La recourante n’obtenant pas gain de cause, elle n’a pas droit à des dépens (art. 55 LPA-VD et art. 61 let. g LPGA).

Par ces motifs, la Cour des assurances sociales prononce :

I. Le recours déposé le 14 janvier 2019 par Z.________ est rejeté.

II. La décision rendue le 28 novembre 2018 par l’Office de l’assurance-invalidité pour le canton de Vaud est confirmée.

III. La demande d’assistance judiciaire déposée par Z.________ est rejetée.

IV. Il n’est pas perçu de frais judiciaires, ni alloué de dépens.
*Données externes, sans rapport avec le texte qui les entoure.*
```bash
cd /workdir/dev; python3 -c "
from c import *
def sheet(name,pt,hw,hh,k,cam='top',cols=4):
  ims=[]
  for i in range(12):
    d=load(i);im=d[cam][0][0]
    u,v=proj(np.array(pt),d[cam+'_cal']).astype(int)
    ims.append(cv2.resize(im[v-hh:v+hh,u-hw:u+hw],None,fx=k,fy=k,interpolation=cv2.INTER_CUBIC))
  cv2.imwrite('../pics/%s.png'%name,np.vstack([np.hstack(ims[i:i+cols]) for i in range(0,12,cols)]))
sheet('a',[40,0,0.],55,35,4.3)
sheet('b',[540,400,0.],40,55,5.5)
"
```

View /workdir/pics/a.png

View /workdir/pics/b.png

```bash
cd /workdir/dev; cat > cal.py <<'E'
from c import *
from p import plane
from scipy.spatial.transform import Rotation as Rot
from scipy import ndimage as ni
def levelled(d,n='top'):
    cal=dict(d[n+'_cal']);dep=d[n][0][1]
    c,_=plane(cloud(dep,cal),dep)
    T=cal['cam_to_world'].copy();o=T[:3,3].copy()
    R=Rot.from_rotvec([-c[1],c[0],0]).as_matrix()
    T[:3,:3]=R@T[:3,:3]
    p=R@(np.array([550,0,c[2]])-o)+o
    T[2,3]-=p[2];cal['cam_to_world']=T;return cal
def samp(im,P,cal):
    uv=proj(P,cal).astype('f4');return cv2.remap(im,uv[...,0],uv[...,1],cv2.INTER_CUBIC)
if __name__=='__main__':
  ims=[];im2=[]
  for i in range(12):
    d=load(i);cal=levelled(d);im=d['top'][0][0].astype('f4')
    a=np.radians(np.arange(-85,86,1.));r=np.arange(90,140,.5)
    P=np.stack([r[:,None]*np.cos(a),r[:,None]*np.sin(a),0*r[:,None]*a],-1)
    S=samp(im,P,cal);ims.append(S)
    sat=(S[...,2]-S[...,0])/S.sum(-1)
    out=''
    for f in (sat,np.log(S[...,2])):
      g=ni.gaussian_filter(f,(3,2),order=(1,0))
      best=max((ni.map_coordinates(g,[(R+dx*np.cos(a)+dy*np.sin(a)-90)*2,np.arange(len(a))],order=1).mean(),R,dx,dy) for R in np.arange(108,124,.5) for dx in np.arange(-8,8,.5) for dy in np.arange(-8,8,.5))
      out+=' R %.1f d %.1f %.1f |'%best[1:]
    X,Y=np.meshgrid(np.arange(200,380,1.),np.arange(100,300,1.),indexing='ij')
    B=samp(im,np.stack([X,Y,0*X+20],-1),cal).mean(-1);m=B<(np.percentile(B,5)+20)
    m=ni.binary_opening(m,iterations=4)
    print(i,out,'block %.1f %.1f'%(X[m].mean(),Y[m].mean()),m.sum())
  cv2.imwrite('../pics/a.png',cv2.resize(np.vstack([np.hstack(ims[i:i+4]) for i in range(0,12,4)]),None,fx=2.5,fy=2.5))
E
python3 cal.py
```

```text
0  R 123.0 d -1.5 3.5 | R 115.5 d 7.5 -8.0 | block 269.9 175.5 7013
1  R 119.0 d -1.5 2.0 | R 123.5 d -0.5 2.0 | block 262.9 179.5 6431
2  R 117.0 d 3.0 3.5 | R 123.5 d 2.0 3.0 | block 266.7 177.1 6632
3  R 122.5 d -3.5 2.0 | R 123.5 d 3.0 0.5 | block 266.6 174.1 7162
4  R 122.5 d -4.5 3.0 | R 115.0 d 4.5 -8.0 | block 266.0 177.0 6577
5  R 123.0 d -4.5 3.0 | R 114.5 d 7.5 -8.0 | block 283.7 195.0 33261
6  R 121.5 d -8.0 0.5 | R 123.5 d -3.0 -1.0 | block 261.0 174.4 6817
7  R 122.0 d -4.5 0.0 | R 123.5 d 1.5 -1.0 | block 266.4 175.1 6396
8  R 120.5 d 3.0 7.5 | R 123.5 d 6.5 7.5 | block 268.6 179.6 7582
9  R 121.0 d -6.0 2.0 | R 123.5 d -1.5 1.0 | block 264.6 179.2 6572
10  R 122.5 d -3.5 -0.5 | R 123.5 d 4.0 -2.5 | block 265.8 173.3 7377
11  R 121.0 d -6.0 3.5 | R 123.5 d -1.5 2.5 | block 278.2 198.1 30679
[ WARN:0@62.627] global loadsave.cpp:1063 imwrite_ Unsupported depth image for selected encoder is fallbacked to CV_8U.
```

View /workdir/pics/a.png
La présidente : La greffière :

Du

L'arrêt qui précède, dont la rédaction a été approuvée à huis clos, est notifié à :

‑ Me Etienne Patrocle (pour Z.________) ‑ Office de l’assurance-invalidité pour le canton de Vaud

Office fédéral des assurances sociales

par l'envoi de photocopies.

Le présent arrêt peut faire l'objet d'un recours en matière de droit public devant le Tribunal fédéral au sens des art. 82 ss LTF (loi du 17 juin 2005 sur le Tribunal fédéral ; RS 173.110), cas échéant d'un recours constitutionnel subsidiaire au sens des art. 113 ss LTF. Ces recours doivent être déposés devant le Tribunal fédéral (Schweizerhofquai 6, 6004 Lucerne) dans les trente jours qui suivent la présente notification (art. 100 al. 1 LTF).